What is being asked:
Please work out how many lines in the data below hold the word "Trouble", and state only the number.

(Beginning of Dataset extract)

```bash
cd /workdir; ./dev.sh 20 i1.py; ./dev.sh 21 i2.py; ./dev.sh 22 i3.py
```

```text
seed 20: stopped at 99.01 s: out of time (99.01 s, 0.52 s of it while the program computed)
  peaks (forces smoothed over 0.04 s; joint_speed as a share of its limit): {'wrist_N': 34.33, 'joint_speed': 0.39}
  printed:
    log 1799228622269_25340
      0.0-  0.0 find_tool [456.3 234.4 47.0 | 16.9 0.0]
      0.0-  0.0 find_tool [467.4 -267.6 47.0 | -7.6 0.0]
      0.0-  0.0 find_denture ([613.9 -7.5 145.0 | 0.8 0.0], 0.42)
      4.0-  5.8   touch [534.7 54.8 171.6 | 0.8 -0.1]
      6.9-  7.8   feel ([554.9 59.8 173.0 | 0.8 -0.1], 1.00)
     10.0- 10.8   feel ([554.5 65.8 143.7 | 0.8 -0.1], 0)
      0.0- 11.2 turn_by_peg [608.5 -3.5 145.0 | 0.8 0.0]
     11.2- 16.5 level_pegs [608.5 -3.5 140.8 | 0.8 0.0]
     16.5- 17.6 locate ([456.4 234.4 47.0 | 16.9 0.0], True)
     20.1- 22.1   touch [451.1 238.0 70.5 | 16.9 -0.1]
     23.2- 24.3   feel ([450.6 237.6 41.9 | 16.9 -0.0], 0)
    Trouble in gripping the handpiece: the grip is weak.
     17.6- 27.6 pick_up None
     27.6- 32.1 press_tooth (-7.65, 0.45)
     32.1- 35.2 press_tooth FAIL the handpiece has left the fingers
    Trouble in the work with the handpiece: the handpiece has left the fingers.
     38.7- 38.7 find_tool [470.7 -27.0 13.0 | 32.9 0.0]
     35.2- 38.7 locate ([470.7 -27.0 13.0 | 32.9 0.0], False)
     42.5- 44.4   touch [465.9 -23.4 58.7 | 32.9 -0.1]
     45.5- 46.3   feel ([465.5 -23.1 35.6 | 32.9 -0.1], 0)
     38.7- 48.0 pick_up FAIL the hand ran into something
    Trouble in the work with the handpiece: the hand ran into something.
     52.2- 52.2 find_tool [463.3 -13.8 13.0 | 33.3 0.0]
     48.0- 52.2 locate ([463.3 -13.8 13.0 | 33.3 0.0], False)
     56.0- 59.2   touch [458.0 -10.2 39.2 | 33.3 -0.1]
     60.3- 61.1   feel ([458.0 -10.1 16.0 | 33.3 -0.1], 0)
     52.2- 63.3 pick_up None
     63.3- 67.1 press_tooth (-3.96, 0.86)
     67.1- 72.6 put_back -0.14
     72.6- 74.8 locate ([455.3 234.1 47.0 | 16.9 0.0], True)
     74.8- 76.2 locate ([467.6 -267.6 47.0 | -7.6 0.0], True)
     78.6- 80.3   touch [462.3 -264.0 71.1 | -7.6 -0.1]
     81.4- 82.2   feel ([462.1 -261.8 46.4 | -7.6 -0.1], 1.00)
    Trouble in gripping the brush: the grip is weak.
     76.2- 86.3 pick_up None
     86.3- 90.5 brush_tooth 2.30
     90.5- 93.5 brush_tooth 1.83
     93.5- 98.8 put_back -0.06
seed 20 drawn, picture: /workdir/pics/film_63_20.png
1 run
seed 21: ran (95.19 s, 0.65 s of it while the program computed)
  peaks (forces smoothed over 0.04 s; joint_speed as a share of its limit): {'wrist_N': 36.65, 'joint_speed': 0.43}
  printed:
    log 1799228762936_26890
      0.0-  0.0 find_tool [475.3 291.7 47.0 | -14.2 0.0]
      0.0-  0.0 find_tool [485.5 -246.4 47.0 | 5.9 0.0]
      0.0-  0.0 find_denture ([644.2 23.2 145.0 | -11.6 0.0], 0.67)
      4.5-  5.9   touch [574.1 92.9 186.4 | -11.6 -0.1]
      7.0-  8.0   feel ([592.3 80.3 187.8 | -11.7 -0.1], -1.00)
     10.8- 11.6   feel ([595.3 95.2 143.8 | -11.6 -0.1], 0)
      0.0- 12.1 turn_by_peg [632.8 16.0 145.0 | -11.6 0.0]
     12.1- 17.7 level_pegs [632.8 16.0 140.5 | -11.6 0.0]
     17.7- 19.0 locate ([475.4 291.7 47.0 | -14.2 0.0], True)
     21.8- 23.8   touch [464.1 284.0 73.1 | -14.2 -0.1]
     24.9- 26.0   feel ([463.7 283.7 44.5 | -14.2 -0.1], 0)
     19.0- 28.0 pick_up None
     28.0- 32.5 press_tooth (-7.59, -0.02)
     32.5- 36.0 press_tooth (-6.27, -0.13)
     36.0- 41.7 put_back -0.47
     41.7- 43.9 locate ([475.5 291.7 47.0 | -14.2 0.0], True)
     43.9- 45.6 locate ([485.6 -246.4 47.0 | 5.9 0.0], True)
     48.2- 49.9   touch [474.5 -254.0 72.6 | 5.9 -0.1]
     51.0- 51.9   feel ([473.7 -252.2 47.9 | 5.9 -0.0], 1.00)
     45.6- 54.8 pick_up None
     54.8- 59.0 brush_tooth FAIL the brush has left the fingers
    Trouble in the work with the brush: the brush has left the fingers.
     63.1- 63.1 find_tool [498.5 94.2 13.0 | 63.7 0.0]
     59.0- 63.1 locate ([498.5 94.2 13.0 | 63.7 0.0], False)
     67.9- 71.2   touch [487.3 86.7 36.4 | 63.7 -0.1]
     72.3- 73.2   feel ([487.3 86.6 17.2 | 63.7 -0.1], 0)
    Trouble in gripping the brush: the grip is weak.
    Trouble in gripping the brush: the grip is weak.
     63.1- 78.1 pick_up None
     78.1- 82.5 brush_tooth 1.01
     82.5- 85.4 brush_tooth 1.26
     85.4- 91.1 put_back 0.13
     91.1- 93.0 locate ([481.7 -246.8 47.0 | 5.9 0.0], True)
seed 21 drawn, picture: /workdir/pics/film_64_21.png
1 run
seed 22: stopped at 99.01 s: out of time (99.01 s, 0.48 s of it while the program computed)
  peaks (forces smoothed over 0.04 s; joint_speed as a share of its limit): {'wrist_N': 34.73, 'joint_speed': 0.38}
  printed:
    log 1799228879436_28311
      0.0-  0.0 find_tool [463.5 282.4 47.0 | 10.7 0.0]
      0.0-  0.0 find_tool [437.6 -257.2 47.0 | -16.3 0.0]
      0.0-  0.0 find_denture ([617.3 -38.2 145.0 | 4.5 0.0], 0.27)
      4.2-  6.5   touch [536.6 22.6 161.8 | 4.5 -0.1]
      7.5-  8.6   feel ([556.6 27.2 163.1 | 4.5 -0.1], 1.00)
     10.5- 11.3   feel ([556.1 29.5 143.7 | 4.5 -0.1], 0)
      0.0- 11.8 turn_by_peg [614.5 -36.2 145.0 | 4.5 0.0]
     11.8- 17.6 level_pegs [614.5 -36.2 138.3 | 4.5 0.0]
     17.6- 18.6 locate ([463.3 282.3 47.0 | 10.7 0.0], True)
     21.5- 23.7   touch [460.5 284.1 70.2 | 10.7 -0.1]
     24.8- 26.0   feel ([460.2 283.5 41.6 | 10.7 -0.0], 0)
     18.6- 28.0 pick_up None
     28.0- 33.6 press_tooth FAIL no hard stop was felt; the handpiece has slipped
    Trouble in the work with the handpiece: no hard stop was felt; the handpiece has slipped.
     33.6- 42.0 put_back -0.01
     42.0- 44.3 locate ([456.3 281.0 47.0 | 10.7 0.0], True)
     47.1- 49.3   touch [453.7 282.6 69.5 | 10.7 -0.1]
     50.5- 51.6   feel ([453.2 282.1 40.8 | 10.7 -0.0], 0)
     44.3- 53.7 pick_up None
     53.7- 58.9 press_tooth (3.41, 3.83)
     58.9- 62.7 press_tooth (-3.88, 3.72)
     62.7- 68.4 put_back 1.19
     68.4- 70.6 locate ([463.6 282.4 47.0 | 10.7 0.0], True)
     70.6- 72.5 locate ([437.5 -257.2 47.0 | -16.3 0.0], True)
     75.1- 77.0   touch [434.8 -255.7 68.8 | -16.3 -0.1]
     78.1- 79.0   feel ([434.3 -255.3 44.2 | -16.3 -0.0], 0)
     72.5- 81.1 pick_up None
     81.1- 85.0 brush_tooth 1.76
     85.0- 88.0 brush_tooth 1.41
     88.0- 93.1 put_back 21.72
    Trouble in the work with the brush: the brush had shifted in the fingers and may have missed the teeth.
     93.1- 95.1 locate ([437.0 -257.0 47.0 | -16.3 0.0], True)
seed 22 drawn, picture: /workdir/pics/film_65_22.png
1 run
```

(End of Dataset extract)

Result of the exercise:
9